Der Staatspräsident war am Montag um beruhigende Worte bemüht. Die hohe Wahlbeteiligung beim Referendum über die Verfassungsreform am Sonntag sei „Beweis für eine starke Demokratie, für ein leidenschaftliches Land“, erklärte Mattarella. Er mahnte die Institutionen zu Respekt im Hinblick auf die anstehenden „Probleme“ und „Fristen“.

Der Staatspräsident bestätigte damit seine Linie, zunächst keine Neuwahlen anzusetzen. Das hatten die 5-Sterne-Bewegung um den Komiker Beppe Grillo sowie die fremdenfeindliche Lega Nord gefordert. Mattarellas Worte wurden als Hinweis auf die Verabschiedung des Haushaltsgesetzes bis Jahresende verstanden sowie auf die Notwendigkeit, ein neues Wahlrecht durchs Parlament zu bringen. Nach dem Scheitern der Verfassungsreform gelten verschiedene Wahlgesetze für Abgeordnetenhaus und Senat. Das „Italicum“ genannte Wahlrecht für das Abgeordnetenhaus war für den Fall einer erfolgreichen Verfassungsänderung konzipiert worden. Unter anderem weil der stärksten Partei ein extremer Mehrheitsbonus von 340 von 630 Sitzen garantiert wird, wurde gegen das „Italicum“ beim Verfassungsgericht Beschwerde eingelegt. Eine Entscheidung steht noch aus.

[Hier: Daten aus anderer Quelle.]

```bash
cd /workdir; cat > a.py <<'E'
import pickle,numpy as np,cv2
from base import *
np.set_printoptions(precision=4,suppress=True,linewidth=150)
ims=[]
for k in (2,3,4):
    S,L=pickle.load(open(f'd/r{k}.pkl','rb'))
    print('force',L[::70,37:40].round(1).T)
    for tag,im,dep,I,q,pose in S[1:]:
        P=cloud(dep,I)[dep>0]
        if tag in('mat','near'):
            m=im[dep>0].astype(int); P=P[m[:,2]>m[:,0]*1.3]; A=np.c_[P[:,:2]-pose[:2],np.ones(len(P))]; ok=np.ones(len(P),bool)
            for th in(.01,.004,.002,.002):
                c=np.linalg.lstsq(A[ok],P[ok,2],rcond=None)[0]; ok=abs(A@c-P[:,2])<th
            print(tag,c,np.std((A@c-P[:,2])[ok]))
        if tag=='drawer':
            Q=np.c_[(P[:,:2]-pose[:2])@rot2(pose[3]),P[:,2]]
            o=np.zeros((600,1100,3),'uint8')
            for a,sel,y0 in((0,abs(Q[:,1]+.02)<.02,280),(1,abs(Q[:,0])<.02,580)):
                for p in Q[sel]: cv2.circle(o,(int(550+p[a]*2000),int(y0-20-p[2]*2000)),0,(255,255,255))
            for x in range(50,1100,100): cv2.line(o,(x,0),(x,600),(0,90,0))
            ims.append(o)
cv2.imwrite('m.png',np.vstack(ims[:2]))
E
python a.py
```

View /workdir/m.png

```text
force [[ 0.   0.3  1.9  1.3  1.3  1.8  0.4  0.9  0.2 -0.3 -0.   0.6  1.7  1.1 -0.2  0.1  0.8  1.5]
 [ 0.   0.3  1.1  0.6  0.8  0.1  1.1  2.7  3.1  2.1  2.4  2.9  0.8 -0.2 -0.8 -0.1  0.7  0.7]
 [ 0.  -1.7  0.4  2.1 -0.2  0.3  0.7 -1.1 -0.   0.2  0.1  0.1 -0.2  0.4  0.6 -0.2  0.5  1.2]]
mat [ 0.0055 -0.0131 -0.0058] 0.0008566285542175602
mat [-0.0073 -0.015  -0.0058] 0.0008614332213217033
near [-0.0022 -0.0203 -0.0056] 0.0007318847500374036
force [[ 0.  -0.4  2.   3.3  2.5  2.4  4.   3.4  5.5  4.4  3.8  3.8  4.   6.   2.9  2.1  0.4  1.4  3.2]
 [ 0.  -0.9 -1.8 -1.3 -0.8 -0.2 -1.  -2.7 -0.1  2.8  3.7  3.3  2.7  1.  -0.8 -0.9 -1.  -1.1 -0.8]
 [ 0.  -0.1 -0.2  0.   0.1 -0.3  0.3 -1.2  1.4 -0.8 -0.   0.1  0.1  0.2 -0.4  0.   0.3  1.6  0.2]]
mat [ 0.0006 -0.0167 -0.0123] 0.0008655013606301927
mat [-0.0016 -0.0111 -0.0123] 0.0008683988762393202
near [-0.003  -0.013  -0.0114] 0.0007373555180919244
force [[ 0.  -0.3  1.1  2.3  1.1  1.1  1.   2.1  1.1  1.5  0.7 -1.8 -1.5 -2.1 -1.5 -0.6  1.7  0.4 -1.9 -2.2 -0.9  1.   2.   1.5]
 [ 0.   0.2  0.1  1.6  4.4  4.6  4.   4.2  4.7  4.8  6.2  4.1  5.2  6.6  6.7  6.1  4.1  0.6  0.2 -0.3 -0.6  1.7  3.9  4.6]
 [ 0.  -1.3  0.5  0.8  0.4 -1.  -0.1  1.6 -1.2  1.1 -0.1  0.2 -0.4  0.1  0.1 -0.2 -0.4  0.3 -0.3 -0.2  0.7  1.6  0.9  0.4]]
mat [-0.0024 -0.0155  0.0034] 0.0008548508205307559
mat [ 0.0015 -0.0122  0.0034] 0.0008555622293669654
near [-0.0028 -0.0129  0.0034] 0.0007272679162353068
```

Für den Senat gilt ein reines Verhältniswahlrecht. Die Bildung einer stabilen Mehrheit in beiden Kammern gilt daher als beinahe unmöglich. Der durchgefallenen Verfassungsreform zufolge wäre der Senat zu einer nachrangigen Parlamentskammer umgewandelt worden. Die künftige italienische Regierung hat daher die primäre Aufgabe, ein neues und praktikables Wahlrecht zu verabschieden.

Besonders kritisch ist außerdem die Lage der italienischen Banken, die bis zu 270 Milliarden Euro fauler Kredite verbucht haben. Die geplante Rekapitalisierung der Krisenbank Monte dei Paschi di Siena mit fünf Milliarden Euro gilt nach der gescheiterten Verfassungsreform und den unstabilen Verhältnissen als gefährdet. Im Fall einer Abwicklung des Instituts müssten die Gläubiger nach den neuen europäischen Regeln an den Kosten beteiligt werden. Diese Operation gilt als politisch besonders problematisch, weil unpopulär. Da er über große finanzpolitische Erfahrung verfügt und ihm keine außerordentlichen persönlichen Ambitionen nachgesagt werden, käme nicht wenigen Protagonisten in Rom für diese undankbaren Aufgaben eine Regierung Padoan gerade recht.